Another example where I “leave a trail” is the decision to define
another RestaurantRating type in
ratingsAlgorithm.ts. The type is exactly the same as
RestaurantRating defined in topRated.ts. I
could take another path here:

  • export RestaurantRating from topRated.ts
    and reference it directly in ratingsAlgorithm.ts or
  • factor RestaurantRating out into a common module.
    You will often see shared definitions in a module called
    types.ts, although I prefer a more contextual name like
    domain.ts which gives some hints about the kind of types
    contained therein.

In this case, I am not confident that these types are literally the
same. They might be different projections of the same domain entity with
different fields, and I don’t want to share them across the
module boundaries risking deeper coupling. As unintuitive as this may
seem, I believe it is the right choice: collapsing the entities is
very cheap and easy at this point. If they begin to diverge, I probably
shouldn’t merge them anyway, but pulling them apart once they are bound
can be very tricky.

If it looks like a duck

I promised to explain why I often choose not to export types.
I want to make a type available to another module only if
I am confident that doing so won’t create incidental coupling, restricting
the ability of the code to evolve. Luckily, Typescript’s structural or “duck” typing makes it very
easy to keep modules decoupled while at the same time guaranteeing that
contracts are intact at compile time, even if the types are not shared.
As long as the types are compatible in both the caller and callee, the
code will compile.

A more rigid language like Java or C# forces you into making some
decisions earlier in the process. For example, when implementing
the ratings algorithm, I would be forced to take a different approach:

  • I could extract the RestaurantRating type to make it
    available to both the module containing the algorithm and the one
    containing the overall top-rated workflow. The downside is that other
    functions could bind to it, increasing module coupling.
  • Alternatively, I could create two different
    RestaurantRating types, then provide an adapter function
    for translating between these two identical types. This would be okay,
    but it would increase the amount of template code just to tell
    the compiler what you wish it already knew.
  • I could collapse the algorithm into the
    topRated module completely, but that would give it more
    responsibilities than I would like.

The rigidity of the language can mean more costly tradeoffs with an
approach like this. In his 2004 article on dependency
injection and service locator patterns, Martin Fowler talks about using a
role interface to reduce coupling
of dependencies in Java despite the lack of structural types or first
order functions.
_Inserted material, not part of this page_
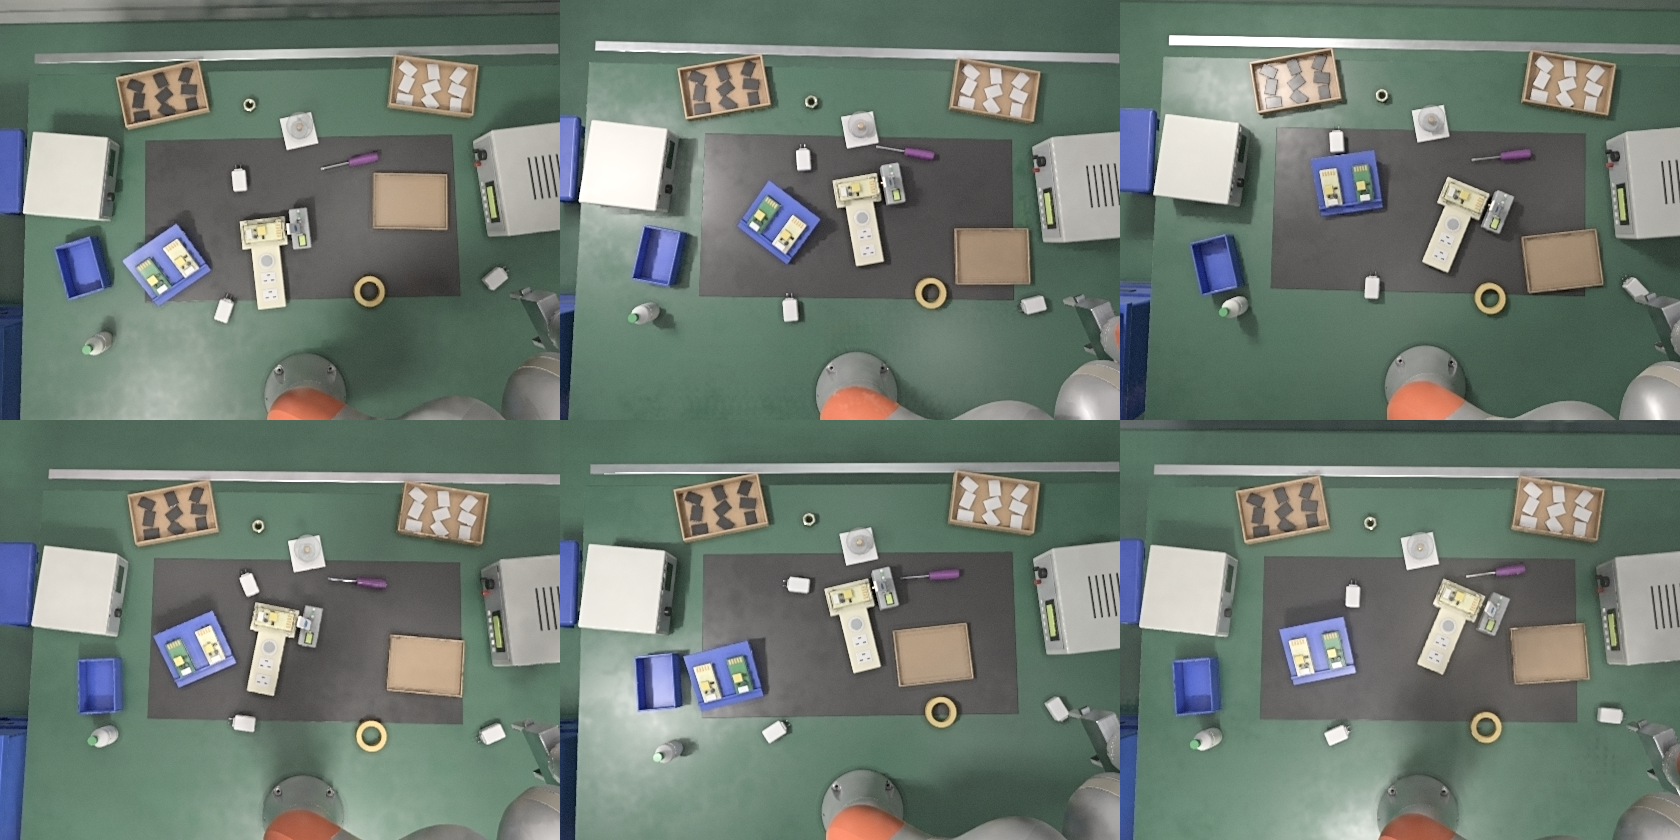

I would definitely consider this approach if I were
working in Java.

I intend to port this project to several other strongly-typed languages to see how
well the pattern applies in other contexts. Having ported it so far to
Kotlin and Go,
there are signs that the pattern applies, but not without requiring some adjustments. I also believe
that I might have to port it more than once to each language to get a better sense
of what adjustments produce the best results. More explanation on the choices I made
and my sense of the results are documented in the respective repositories.

In summary

By choosing to fulfill dependency contracts with functions rather than
classes, minimizing the code sharing between modules and driving the
design through tests, I can create a system composed of highly discrete,
evolvable, but still type-safe modules. If you have similar priorities in
your next project, consider adopting some aspects of the approach I have
outlined. Be aware, however, that choosing a foundational approach for
your project is rarely as simple as selecting the “best practice” requires
taking into account other factors, such as the idioms of your tech stack and the
skills of your team. There are many ways to
put a system together, each with a complex set of tradeoffs. That makes software architecture
often difficult and always engaging. I wouldn’t have it any other way.